When planning for a wedding, you are probably making sure all your bases are covered. Will the menu have options for everyone’s dietary concerns? Do we have enough seats for everyone? Open bar or cash bar? What pictures are on our “must-have” list?

These are just the questions a good wedding planner asks couples during the process of getting everything absolutely perfect for your big day. But, if you decide to plan your wedding with Scott Hammond, the list of questions will look a little different. Instead of an event hall or church, you’ll be strolling through the Short North. And rather than your family, friends, and closest colleagues gathering around in chairs or pews, they’ll be standing on the side of the street as a part of the heckling crowds at the Doo Dah Parade.

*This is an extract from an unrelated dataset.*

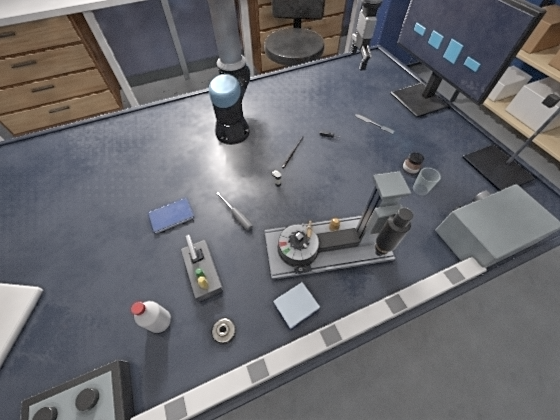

In fact, the one question you’ll be asking yourself the most is: Is this even possible? And if you ask Hammond, he seems to believe the answer is yes.

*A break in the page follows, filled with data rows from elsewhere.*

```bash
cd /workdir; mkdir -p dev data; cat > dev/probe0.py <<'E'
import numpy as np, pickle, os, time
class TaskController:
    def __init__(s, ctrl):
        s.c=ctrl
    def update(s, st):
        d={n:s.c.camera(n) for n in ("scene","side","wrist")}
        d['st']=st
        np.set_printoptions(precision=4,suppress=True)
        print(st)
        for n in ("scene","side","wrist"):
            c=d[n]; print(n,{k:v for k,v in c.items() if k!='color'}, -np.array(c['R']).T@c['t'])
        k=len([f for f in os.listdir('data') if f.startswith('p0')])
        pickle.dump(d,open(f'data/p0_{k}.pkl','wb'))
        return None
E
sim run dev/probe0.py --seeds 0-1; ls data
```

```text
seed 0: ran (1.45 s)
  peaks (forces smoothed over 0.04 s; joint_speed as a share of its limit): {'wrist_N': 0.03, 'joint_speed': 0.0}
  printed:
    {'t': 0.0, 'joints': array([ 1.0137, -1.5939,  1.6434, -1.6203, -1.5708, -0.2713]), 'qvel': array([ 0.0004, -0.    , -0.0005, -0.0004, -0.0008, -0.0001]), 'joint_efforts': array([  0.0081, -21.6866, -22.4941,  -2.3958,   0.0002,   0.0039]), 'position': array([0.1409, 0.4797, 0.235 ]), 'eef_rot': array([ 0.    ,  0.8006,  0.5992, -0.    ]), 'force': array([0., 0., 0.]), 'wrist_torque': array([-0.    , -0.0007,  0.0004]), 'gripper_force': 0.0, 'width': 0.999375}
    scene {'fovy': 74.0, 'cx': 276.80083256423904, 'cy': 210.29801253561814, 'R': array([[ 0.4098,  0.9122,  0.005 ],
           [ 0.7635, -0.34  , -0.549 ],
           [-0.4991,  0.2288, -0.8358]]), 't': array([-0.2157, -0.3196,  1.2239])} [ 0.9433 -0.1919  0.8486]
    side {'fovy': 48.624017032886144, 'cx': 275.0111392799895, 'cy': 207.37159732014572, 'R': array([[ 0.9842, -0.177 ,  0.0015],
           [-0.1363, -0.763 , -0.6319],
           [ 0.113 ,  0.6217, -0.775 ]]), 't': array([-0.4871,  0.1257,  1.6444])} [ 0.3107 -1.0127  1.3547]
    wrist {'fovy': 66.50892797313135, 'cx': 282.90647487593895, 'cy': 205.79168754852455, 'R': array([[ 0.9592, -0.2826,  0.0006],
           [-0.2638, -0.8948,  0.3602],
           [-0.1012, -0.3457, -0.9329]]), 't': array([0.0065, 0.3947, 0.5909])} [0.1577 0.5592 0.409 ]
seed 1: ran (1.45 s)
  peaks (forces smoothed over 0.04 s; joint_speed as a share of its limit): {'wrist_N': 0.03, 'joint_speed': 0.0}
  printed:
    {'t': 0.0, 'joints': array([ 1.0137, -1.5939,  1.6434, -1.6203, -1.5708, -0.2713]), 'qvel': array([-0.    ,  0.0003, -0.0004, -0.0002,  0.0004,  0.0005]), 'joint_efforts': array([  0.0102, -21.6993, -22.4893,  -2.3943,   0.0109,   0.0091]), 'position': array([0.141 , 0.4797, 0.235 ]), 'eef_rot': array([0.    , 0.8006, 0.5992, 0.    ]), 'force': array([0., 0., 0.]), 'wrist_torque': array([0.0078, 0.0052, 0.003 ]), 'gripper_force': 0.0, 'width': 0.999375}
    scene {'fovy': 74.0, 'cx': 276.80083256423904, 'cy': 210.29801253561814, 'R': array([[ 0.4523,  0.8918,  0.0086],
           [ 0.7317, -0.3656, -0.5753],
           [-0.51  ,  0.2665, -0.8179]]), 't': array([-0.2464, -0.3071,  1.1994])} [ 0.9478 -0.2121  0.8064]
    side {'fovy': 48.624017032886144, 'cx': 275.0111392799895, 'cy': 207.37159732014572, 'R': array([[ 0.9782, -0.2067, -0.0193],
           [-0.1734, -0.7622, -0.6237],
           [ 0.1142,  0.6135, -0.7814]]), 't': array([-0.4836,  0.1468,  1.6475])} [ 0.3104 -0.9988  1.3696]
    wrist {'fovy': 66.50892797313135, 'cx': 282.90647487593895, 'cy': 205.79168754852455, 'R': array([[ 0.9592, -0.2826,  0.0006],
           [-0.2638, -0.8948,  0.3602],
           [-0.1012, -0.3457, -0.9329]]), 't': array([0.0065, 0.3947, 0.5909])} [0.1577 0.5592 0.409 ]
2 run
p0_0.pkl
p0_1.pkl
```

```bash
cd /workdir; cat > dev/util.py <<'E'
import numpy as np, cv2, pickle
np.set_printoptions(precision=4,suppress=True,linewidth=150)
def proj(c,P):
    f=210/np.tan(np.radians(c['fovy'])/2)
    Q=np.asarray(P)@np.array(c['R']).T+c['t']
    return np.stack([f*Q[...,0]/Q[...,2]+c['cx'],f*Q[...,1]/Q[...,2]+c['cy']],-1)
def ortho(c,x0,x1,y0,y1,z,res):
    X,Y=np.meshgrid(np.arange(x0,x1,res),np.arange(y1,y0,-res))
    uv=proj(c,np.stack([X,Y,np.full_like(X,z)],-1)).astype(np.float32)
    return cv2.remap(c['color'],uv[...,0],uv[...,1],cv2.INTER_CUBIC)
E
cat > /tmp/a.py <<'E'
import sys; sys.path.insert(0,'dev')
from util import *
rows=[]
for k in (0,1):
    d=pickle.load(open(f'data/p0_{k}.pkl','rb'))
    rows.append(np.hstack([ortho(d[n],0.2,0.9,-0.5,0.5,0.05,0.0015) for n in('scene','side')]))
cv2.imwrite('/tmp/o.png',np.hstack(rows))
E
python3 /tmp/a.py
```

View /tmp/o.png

The idea is simple: get four engaged couples to plan a wedding during the Doo Dah Parade. Since the Doo Dah Parade has no strict rules on themes (as long as you are not overtly advertising for a business) or an upfront amount to pay to be a part of the parade, Hammond said the permission side is handled. Thanks to a friend who got married last year, he’s already gone through the legal steps of becoming able to officiate weddings. The only thing he’s missing is the couples. Hammond explained that since the parade is an hour long, he could perform four 15-minute weddings during the parade.

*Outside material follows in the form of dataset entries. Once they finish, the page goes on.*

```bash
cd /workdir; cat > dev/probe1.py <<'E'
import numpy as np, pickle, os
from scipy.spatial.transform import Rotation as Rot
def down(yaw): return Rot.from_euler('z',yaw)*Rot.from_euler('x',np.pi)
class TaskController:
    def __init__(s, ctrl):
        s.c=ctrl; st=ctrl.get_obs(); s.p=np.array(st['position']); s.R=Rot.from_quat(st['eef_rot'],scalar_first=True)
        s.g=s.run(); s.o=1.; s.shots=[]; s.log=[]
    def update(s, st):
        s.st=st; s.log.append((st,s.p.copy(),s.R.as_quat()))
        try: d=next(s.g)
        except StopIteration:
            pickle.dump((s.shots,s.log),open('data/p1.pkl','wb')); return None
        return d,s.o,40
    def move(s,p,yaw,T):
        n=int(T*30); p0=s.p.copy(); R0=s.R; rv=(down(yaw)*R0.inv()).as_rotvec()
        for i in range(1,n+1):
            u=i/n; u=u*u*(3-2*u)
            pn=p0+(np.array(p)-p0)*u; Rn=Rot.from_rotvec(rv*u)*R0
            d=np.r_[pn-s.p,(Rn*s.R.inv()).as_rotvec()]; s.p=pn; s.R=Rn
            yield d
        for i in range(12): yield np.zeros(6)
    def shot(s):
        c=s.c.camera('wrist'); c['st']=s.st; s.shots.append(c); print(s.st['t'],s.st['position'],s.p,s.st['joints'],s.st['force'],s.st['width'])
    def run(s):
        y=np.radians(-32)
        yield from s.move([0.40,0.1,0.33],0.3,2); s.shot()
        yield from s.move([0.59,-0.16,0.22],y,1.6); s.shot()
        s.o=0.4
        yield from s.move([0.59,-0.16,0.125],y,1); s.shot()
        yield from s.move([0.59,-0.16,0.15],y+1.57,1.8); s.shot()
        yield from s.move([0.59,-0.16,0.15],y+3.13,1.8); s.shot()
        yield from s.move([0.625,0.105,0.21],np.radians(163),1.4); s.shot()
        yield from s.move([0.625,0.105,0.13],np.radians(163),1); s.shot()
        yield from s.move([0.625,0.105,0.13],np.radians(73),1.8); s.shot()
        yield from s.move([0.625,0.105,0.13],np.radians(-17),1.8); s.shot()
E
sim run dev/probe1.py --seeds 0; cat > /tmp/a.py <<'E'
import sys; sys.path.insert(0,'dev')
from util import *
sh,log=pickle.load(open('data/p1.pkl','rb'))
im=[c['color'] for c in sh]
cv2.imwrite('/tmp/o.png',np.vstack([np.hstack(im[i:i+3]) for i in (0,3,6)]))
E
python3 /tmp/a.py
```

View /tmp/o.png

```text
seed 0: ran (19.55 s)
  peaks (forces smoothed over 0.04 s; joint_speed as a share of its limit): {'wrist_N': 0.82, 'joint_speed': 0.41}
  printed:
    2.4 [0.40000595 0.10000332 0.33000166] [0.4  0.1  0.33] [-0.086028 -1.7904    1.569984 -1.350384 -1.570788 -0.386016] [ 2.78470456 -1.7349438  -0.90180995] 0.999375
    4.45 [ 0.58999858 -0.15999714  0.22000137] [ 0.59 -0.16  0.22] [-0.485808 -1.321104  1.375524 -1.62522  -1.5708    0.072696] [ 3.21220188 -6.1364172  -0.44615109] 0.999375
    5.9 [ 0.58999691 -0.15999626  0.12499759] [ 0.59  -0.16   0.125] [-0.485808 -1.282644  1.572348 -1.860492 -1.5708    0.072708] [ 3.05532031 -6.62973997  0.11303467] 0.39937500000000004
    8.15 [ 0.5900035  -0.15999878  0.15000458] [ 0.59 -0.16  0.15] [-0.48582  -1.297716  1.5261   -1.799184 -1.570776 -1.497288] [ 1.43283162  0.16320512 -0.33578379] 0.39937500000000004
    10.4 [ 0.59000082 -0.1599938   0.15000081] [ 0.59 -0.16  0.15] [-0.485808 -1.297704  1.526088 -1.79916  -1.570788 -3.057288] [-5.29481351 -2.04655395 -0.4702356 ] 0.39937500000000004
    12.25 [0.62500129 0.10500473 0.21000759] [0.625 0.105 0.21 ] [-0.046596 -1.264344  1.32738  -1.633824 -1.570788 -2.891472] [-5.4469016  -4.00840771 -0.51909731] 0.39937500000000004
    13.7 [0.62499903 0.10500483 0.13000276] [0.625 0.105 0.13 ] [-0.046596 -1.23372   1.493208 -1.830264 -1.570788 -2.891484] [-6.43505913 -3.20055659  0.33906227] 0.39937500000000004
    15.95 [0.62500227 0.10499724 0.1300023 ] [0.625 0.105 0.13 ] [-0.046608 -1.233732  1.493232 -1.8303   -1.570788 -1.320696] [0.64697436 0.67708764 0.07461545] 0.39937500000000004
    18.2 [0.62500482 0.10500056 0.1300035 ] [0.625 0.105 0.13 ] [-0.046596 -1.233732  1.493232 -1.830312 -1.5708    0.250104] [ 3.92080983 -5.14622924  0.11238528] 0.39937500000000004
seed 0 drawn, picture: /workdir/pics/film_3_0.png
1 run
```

So why the Doo Dah Parade? It’s a complicated answer, and it all starts with an infamous sign in Clintonville. In early 2018, WOSU was looking into the origins of a “Kangaroo Crossing” sign that had been posted on Clinton Heights Avenue as a joke for several years. Though it wasn’t the intent, the investigation prompted the city to remove the sign for safety and permitting reasons, causing a community outcry to get the sign returned to its rightful spot near Clinton Elementary School.

Eventually the sign was ceremoniously replaced, and a large part of that effort was thanks to the work of Hammond. He and a team of community members came together to bring back the weird, yet iconic sign, even creating a Doo Dah Parade entry around the experience. However, the Doo Dah planted a seed in Hammond’s mind: How could he be a part of the Doo Dah Parade the next year? And furthermore, how could he make a unique statement in a parade that is quite literally the embodiment of unique?

“What if I’m in the Doo Dah Parade? As in, I’m walking as I’m marrying someone. And even further, what if it’s several weddings?” Hammond questioned. “We’ll have all the trappings of a wedding, but a mobile wedding. We’ll be walking the entire time.”

The Doo Dah Parade serves as a time to laugh and poke fun at serious and polarizing topics in the political news as well. While the weddings don’t hold any political statement, Hammond thinks these ceremonies can provide positivity in a political climate that seems to lack it.

“I’ve been affected, just like many others have, by this political climate with all this negativity and I thought this would be a way to sort of send out positive energy which I think is one of the points of the Doo Dah Parade.”

So, who’s in?

To get in contact with Scott Hammond about planning your wedding during the 2019 Doo Dah Parade, idoodahwedding@gmail.com.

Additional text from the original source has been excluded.